Seymour Island, nabij het noordelijkste punt van het Antarctische schiereiland, heeft een schat aan fossielen opgeleverd, waaronder delen van reusachtige vogels zoals de pelagornithiden en de kleinere voorouders van de huidige albatrossen, om nog maar te zwijgen van de massa’s pinguïns.

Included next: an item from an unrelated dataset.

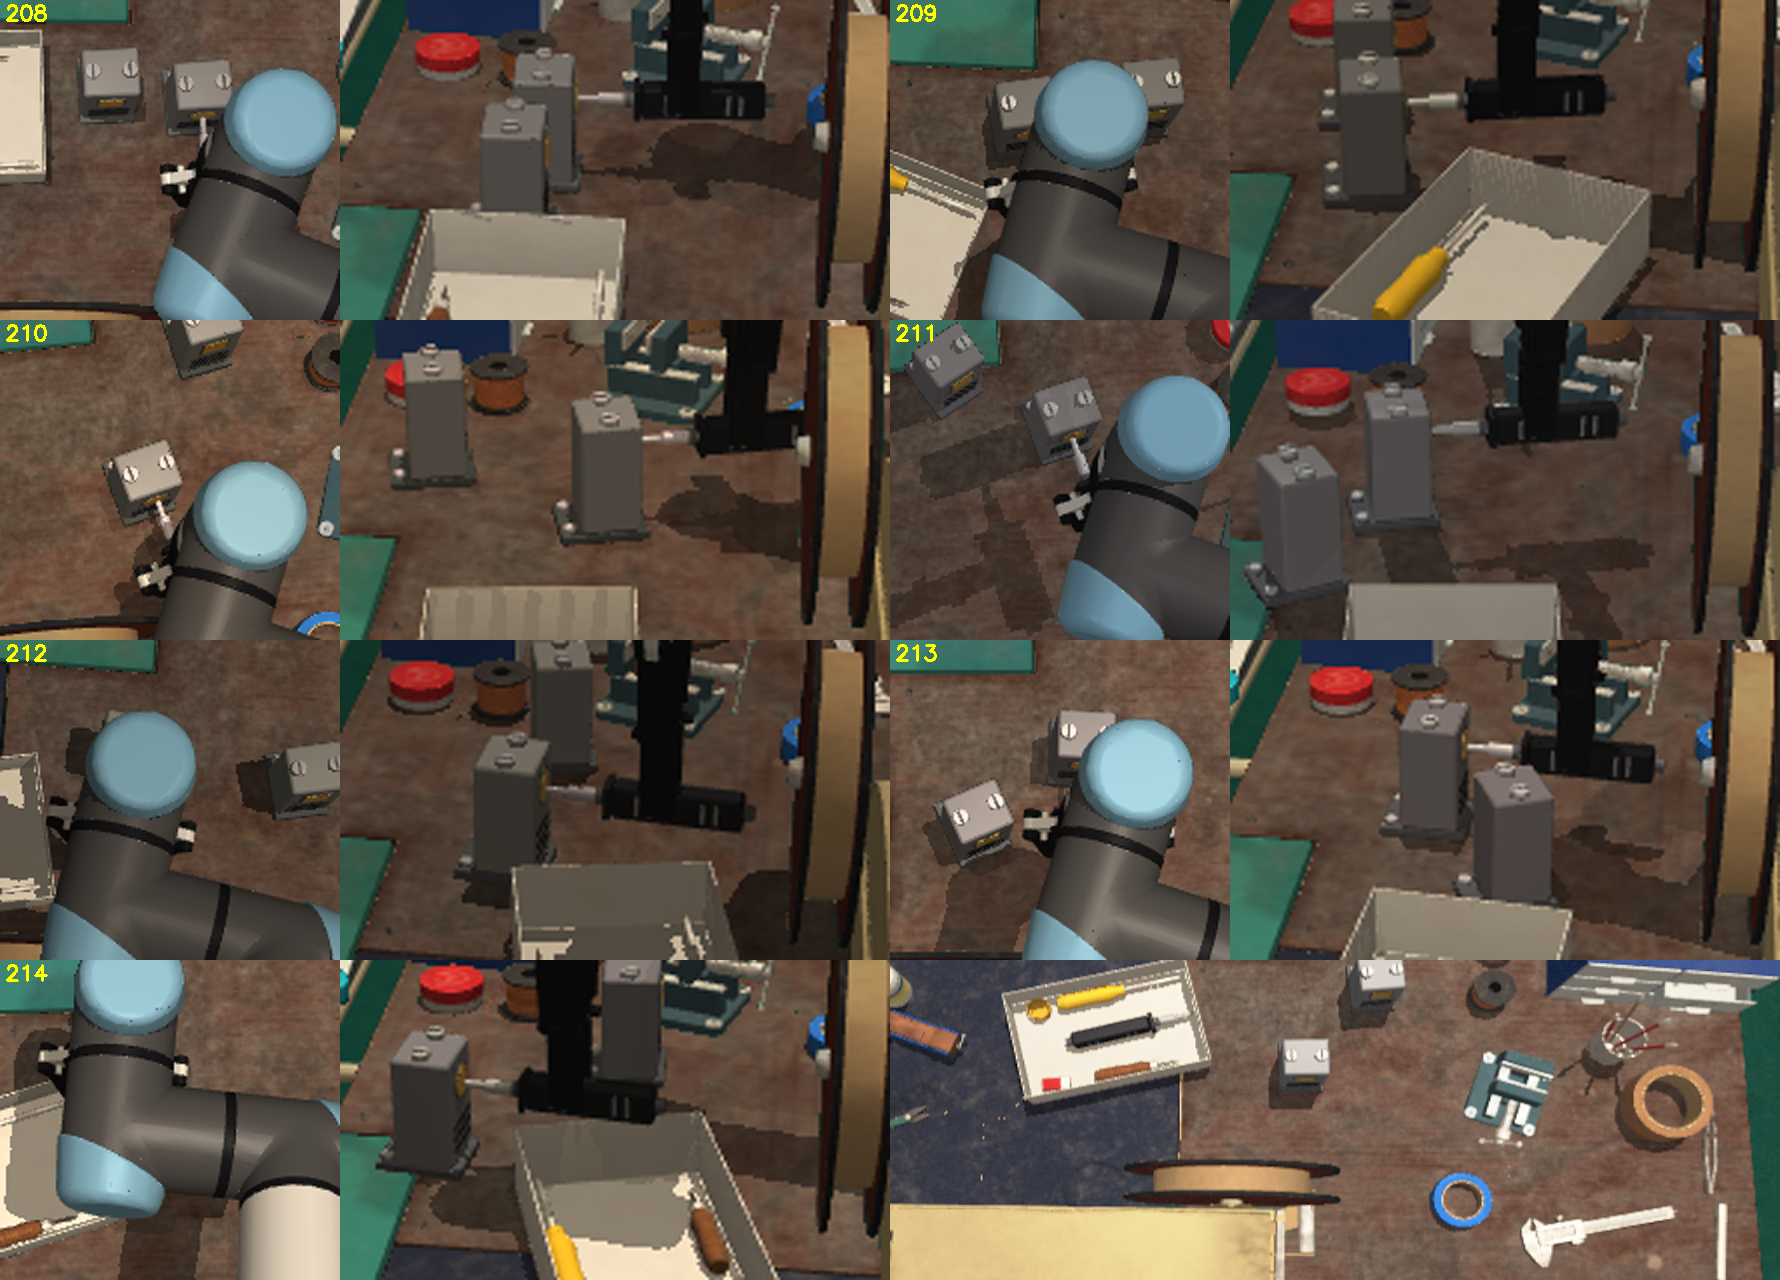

De UCMP fossielen beschreven in de nieuwe studie kwamen uit de punten 1 en 6. (Grafiek met dank aan Scientific Reports)
De zuidelijke oceanen waren de speelplaats voor vroege pinguïnsoorten, evenals uitgestorven verwanten van levende eenden, struisvogels, stormvogels en andere vogelgroepen, waarvan er vele leefden op de eilanden van het Antarctisch Schiereiland. Het nieuwe onderzoek documenteert dat deze uitgestorven, roofzuchtige, grote en reusachtige vogels met beentanden gedurende meer dan 10 miljoen jaar deel uitmaakten van het Antarctische ecosysteem, zij aan zij vliegend over de hoofden van zwemmende pinguïns.
“In een levensstijl die waarschijnlijk vergelijkbaar is met die van levende albatrossen, zouden de reusachtige uitgestorven pelagornithiden, met hun zeer lange puntige vleugels, wijd over de oude open zeeën hebben gevlogen, die nog niet gedomineerd werden door walvissen en zeehonden, op zoek naar inktvis, vis en andere zeevruchten om te vangen met hun snavels bekleed met scherpe pseudotanden,” zei Stidham. “De groten zijn bijna twee keer zo groot als albatrossen, en deze vogels met benentanden zouden geduchte roofdieren zijn geweest die evolueerden om aan de top van hun ecosysteem te staan.”
Museumcollecties zoals die in het UCMP, en de mensen zoals Kloess, Poust en Stidham om ze te ontginnen, zijn de sleutel tot het reconstrueren van deze oude habitats.
“Collecties zijn enorm belangrijk, dus het doen van ontdekkingen zoals deze pelagornithide zou niet zijn gebeurd als we deze specimens niet in het publieke bezit hadden, of ze nu in UC Riverside of nu in Berkeley zijn,” zei Kloess. “Het feit dat ze bestaan voor onderzoekers om naar te kijken en te bestuderen heeft ongelooflijke waarde.”